The APEX2 gene encodes APE2, a nuclease related to APE1, the apurinic/apyrimidinic endonuclease acting in base excision repair. Loss of APE2 is lethal in cells with mutated BRCA1 or BRCA2, making APE2 a prime target for homologous recombination-defective cancers. However, because the function of APE2 in DNA repair is poorly understood, it is unclear why BRCA-deficient cells require APE2 for viability. Here we present the genetic interaction profiles of APE2, APE1, and TDP1 deficiency coupled to biochemical and structural dissection of APE2. We conclude that the main role of APE2 is to reverse blocked 3′ DNA ends, problematic lesions that preclude DNA synthesis. Our work also suggests that TOP1 processing of genomic ribonucleotides is the main source of 3′-blocking lesions relevant to APEX2-BRCA1/2 synthetic lethality. The exquisite sensitivity of BRCA-deficient cells to 3′ blocks indicates that they represent a tractable vulnerability in homologous recombination-deficient tumor cells.

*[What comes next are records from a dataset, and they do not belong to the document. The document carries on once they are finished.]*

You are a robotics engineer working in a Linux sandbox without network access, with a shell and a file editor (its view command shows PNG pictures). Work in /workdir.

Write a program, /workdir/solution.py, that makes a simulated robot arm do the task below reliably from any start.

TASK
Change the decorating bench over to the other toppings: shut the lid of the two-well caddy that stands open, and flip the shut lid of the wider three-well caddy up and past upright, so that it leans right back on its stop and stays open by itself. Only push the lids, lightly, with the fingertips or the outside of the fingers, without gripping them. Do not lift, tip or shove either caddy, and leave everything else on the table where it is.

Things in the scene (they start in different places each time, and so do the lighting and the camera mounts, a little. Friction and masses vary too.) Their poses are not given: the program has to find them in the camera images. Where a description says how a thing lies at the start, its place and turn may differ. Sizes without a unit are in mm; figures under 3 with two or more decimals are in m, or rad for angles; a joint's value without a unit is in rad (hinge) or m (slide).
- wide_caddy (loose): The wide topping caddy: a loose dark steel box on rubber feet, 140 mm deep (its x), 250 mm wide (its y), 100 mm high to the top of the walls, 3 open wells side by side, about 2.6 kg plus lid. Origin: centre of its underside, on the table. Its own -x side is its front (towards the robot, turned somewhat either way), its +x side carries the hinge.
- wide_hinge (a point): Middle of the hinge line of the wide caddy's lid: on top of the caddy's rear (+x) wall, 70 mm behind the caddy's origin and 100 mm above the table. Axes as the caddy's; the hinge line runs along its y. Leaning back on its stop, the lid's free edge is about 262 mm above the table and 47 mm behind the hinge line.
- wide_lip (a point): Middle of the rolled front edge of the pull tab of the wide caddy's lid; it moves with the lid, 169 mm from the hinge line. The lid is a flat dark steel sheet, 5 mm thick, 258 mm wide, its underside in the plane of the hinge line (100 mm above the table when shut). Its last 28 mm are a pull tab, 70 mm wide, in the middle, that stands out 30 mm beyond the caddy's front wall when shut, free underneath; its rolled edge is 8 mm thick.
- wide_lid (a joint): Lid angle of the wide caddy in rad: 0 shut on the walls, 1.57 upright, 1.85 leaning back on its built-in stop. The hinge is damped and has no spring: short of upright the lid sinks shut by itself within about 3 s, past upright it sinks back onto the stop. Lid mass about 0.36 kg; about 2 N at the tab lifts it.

APEX2基因编码 APE2，这是一种与 APE1 相关的核酸酶，APE1 是一种在碱基切除修复中发挥作用的无嘌呤/无嘧啶核酸内切酶。 APE2 的缺失对于BRCA1或BRCA2突变的细胞来说是致命的，这使得 APE2 成为同源重组缺陷型癌症的主要靶标。然而，由于人们对 APE2 在 DNA 修复中的功能知之甚少，因此尚不清楚为什么 BRCA 缺陷细胞需要 APE2 来维持活力。在这里，我们展示了 APE2、APE1 和 TDP1 缺陷的遗传相互作用概况以及 APE2 的生化和结构解剖。我们得出结论，APE2 的主要作用是逆转 3' DNA 末端阻断，即阻碍 DNA 合成的问题性病变。我们的工作还表明，基因组核糖核苷酸的 TOP1 加工是与APEX2-BRCA1/2合成致死相关的 3' 阻断损伤的主要来源。 BRCA 缺陷细胞对 3' 区块的高度敏感性表明它们代表了同源重组缺陷肿瘤细胞中易于处理的脆弱性。